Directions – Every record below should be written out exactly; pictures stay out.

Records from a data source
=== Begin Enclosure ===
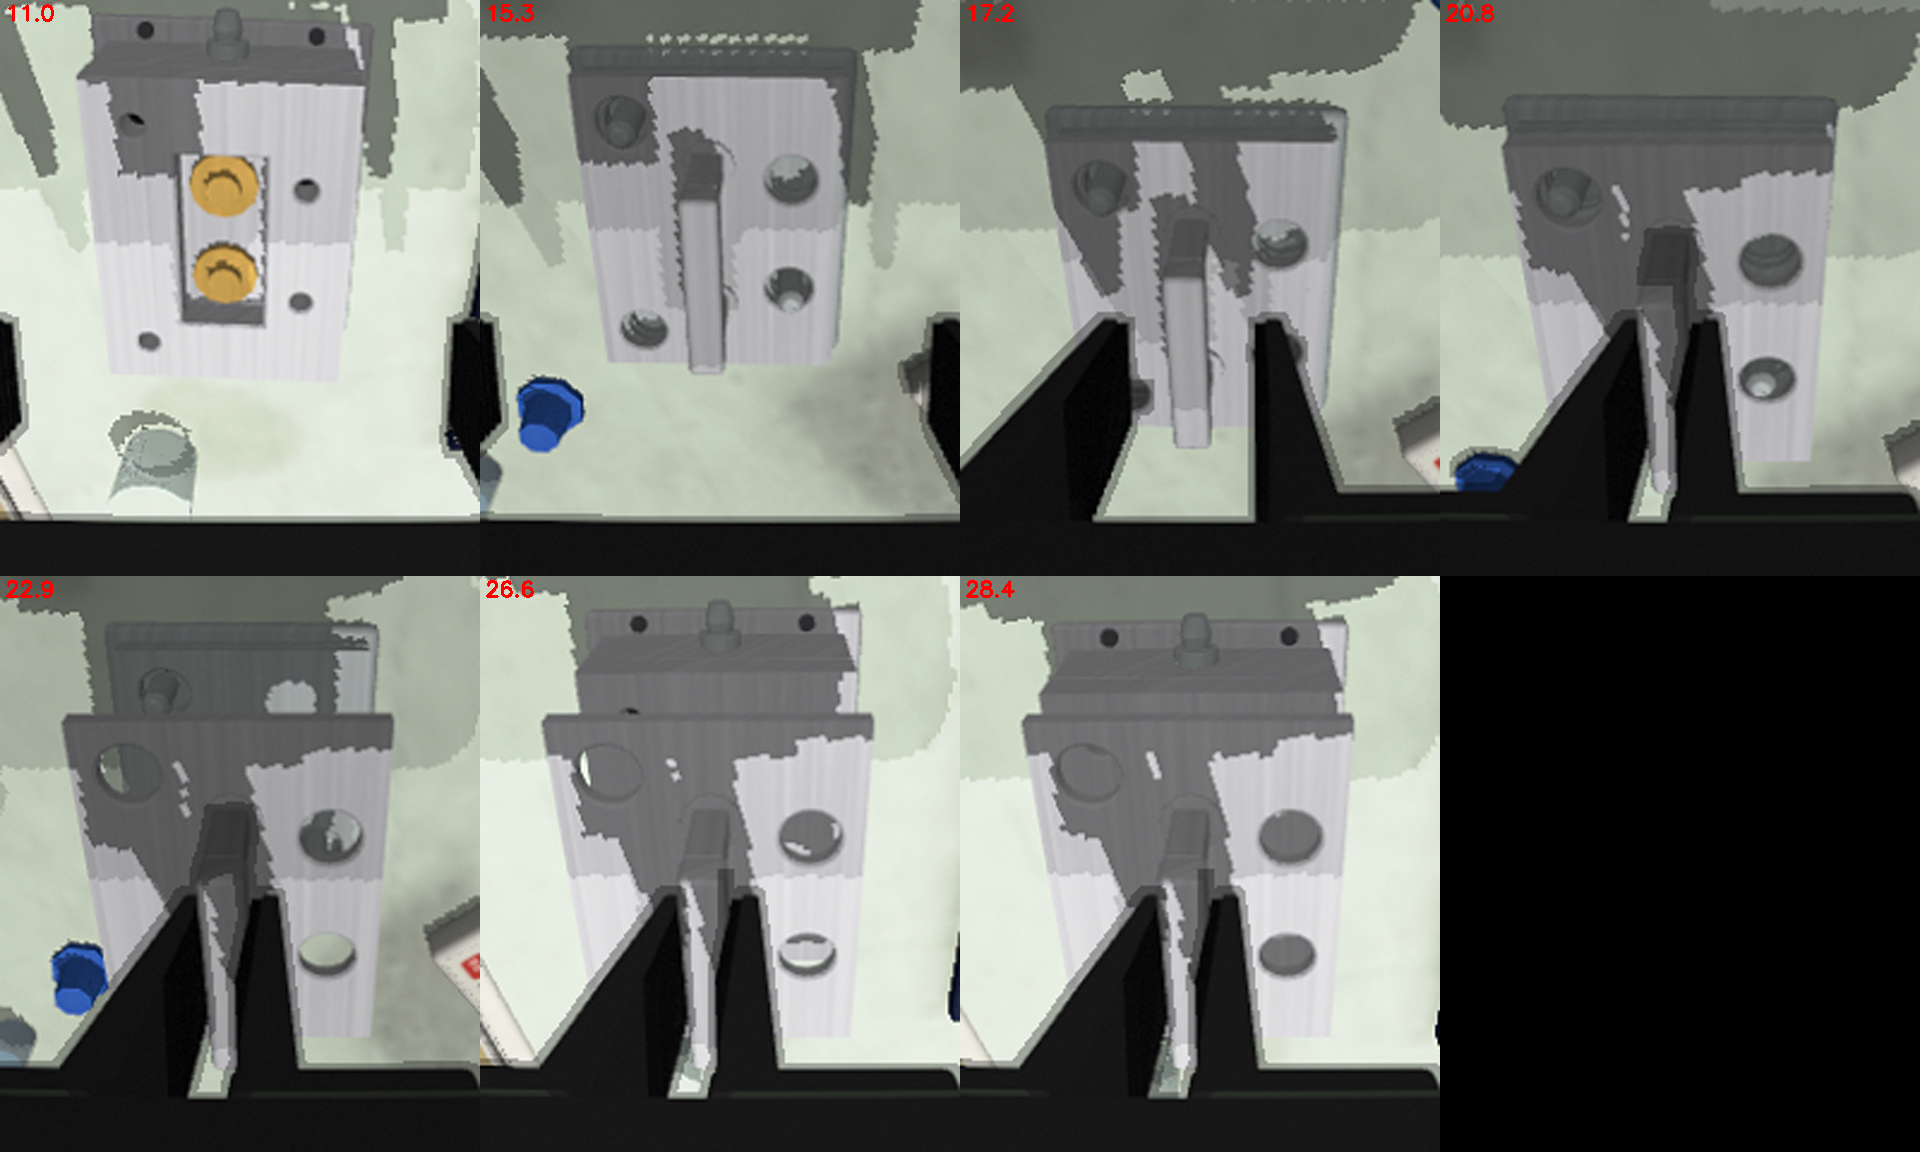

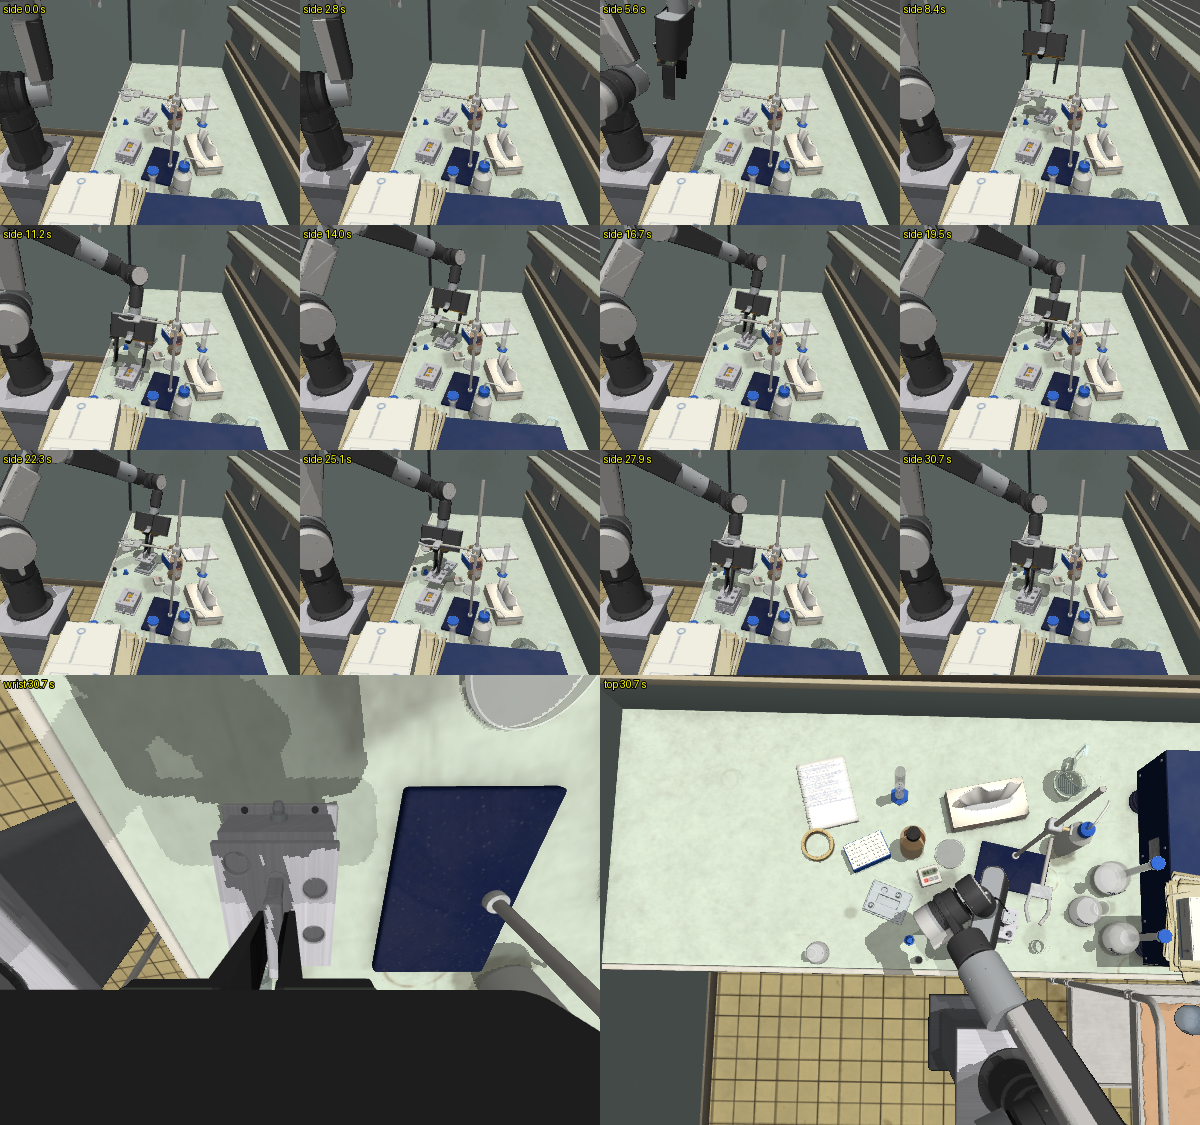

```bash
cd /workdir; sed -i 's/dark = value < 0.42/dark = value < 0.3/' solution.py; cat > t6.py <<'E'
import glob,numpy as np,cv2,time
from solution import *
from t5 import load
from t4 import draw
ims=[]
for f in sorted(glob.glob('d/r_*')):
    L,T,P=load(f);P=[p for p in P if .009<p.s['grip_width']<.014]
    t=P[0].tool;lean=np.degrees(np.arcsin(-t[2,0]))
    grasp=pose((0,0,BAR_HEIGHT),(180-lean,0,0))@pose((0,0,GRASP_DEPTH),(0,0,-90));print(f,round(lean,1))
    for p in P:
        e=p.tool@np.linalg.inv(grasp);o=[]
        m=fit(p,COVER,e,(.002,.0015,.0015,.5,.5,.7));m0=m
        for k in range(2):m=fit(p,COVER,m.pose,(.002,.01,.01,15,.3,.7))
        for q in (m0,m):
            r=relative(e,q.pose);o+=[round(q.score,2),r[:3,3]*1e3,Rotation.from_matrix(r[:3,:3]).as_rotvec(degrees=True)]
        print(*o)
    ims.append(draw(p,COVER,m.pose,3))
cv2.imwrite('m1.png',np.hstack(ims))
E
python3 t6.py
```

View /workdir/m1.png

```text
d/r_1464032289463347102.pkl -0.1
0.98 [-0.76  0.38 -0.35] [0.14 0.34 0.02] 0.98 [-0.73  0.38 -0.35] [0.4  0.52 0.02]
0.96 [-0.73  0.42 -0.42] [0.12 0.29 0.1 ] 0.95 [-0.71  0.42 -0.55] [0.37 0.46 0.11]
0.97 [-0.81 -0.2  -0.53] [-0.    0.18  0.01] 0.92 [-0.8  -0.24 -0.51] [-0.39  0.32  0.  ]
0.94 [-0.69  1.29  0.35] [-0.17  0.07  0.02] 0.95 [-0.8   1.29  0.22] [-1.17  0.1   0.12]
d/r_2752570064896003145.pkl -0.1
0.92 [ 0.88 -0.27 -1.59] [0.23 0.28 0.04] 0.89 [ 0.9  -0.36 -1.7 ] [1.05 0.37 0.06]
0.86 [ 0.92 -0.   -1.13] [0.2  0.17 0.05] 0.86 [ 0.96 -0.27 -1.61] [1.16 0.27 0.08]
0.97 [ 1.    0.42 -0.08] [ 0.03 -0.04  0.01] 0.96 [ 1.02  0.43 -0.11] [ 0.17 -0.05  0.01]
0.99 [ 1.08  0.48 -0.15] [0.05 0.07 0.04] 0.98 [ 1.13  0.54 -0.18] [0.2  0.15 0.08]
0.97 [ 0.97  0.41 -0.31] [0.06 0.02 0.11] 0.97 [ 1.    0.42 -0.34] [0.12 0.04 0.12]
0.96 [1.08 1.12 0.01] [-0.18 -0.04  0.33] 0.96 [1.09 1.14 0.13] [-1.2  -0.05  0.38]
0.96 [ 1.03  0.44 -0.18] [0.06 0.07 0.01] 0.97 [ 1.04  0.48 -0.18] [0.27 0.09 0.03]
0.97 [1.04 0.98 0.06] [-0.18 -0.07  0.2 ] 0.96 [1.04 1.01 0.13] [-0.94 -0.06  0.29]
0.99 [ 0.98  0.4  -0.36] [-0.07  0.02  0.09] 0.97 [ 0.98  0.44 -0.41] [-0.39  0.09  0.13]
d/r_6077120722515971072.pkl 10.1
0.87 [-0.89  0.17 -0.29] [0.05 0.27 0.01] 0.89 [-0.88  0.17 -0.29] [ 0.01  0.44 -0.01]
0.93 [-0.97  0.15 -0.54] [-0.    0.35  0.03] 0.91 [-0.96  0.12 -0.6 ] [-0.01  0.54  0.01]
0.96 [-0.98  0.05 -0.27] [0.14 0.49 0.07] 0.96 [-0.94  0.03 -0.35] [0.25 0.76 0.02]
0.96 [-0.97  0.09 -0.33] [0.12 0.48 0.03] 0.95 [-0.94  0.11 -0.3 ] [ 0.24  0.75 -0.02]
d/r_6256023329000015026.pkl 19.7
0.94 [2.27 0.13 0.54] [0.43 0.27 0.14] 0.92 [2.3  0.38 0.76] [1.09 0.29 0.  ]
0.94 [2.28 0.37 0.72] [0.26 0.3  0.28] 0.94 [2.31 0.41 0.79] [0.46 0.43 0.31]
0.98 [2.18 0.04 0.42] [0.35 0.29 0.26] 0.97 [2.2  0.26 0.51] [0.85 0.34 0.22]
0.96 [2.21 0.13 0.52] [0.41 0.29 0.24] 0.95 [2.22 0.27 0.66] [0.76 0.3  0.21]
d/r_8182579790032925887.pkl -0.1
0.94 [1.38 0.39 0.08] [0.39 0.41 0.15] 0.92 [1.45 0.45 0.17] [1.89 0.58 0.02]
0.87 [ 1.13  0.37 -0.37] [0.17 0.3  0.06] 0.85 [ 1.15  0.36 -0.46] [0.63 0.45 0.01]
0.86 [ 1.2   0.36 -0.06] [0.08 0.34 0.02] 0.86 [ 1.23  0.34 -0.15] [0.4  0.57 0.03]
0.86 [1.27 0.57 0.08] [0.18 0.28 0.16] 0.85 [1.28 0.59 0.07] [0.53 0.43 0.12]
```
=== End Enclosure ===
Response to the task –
```bash
cd /workdir; sed -i 's/dark = value < 0.42/dark = value < 0.3/' solution.py; cat > t6.py <<'E'
import glob,numpy as np,cv2,time
from solution import *
from t5 import load
from t4 import draw
ims=[]
for f in sorted(glob.glob('d/r_*')):
    L,T,P=load(f);P=[p for p in P if .009<p.s['grip_width']<.014]
    t=P[0].tool;lean=np.degrees(np.arcsin(-t[2,0]))
    grasp=pose((0,0,BAR_HEIGHT),(180-lean,0,0))@pose((0,0,GRASP_DEPTH),(0,0,-90));print(f,round(lean,1))
    for p in P:
        e=p.tool@np.linalg.inv(grasp);o=[]
        m=fit(p,COVER,e,(.002,.0015,.0015,.5,.5,.7));m0=m
        for k in range(2):m=fit(p,COVER,m.pose,(.002,.01,.01,15,.3,.7))
        for q in (m0,m):
            r=relative(e,q.pose);o+=[round(q.score,2),r[:3,3]*1e3,Rotation.from_matrix(r[:3,:3]).as_rotvec(degrees=True)]
        print(*o)
    ims.append(draw(p,COVER,m.pose,3))
cv2.imwrite('m1.png',np.hstack(ims))
E
python3 t6.py
```

View /workdir/m1.png

```text
d/r_1464032289463347102.pkl -0.1
0.98 [-0.76  0.38 -0.35] [0.14 0.34 0.02] 0.98 [-0.73  0.38 -0.35] [0.4  0.52 0.02]
0.96 [-0.73  0.42 -0.42] [0.12 0.29 0.1 ] 0.95 [-0.71  0.42 -0.55] [0.37 0.46 0.11]
0.97 [-0.81 -0.2  -0.53] [-0.    0.18  0.01] 0.92 [-0.8  -0.24 -0.51] [-0.39  0.32  0.  ]
0.94 [-0.69  1.29  0.35] [-0.17  0.07  0.02] 0.95 [-0.8   1.29  0.22] [-1.17  0.1   0.12]
d/r_2752570064896003145.pkl -0.1
0.92 [ 0.88 -0.27 -1.59] [0.23 0.28 0.04] 0.89 [ 0.9  -0.36 -1.7 ] [1.05 0.37 0.06]
0.86 [ 0.92 -0.   -1.13] [0.2  0.17 0.05] 0.86 [ 0.96 -0.27 -1.61] [1.16 0.27 0.08]
0.97 [ 1.    0.42 -0.08] [ 0.03 -0.04  0.01] 0.96 [ 1.02  0.43 -0.11] [ 0.17 -0.05  0.01]
0.99 [ 1.08  0.48 -0.15] [0.05 0.07 0.04] 0.98 [ 1.13  0.54 -0.18] [0.2  0.15 0.08]
0.97 [ 0.97  0.41 -0.31] [0.06 0.02 0.11] 0.97 [ 1.    0.42 -0.34] [0.12 0.04 0.12]
0.96 [1.08 1.12 0.01] [-0.18 -0.04  0.33] 0.96 [1.09 1.14 0.13] [-1.2  -0.05  0.38]
0.96 [ 1.03  0.44 -0.18] [0.06 0.07 0.01] 0.97 [ 1.04  0.48 -0.18] [0.27 0.09 0.03]
0.97 [1.04 0.98 0.06] [-0.18 -0.07  0.2 ] 0.96 [1.04 1.01 0.13] [-0.94 -0.06  0.29]
0.99 [ 0.98  0.4  -0.36] [-0.07  0.02  0.09] 0.97 [ 0.98  0.44 -0.41] [-0.39  0.09  0.13]
d/r_6077120722515971072.pkl 10.1
0.87 [-0.89  0.17 -0.29] [0.05 0.27 0.01] 0.89 [-0.88  0.17 -0.29] [ 0.01  0.44 -0.01]
0.93 [-0.97  0.15 -0.54] [-0.    0.35  0.03] 0.91 [-0.96  0.12 -0.6 ] [-0.01  0.54  0.01]
0.96 [-0.98  0.05 -0.27] [0.14 0.49 0.07] 0.96 [-0.94  0.03 -0.35] [0.25 0.76 0.02]
0.96 [-0.97  0.09 -0.33] [0.12 0.48 0.03] 0.95 [-0.94  0.11 -0.3 ] [ 0.24  0.75 -0.02]
d/r_6256023329000015026.pkl 19.7
0.94 [2.27 0.13 0.54] [0.43 0.27 0.14] 0.92 [2.3  0.38 0.76] [1.09 0.29 0.  ]
0.94 [2.28 0.37 0.72] [0.26 0.3  0.28] 0.94 [2.31 0.41 0.79] [0.46 0.43 0.31]
0.98 [2.18 0.04 0.42] [0.35 0.29 0.26] 0.97 [2.2  0.26 0.51] [0.85 0.34 0.22]
0.96 [2.21 0.13 0.52] [0.41 0.29 0.24] 0.95 [2.22 0.27 0.66] [0.76 0.3  0.21]
d/r_8182579790032925887.pkl -0.1
0.94 [1.38 0.39 0.08] [0.39 0.41 0.15] 0.92 [1.45 0.45 0.17] [1.89 0.58 0.02]
0.87 [ 1.13  0.37 -0.37] [0.17 0.3  0.06] 0.85 [ 1.15  0.36 -0.46] [0.63 0.45 0.01]
0.86 [ 1.2   0.36 -0.06] [0.08 0.34 0.02] 0.86 [ 1.23  0.34 -0.15] [0.4  0.57 0.03]
0.86 [1.27 0.57 0.08] [0.18 0.28 0.16] 0.85 [1.28 0.59 0.07] [0.53 0.43 0.12]
```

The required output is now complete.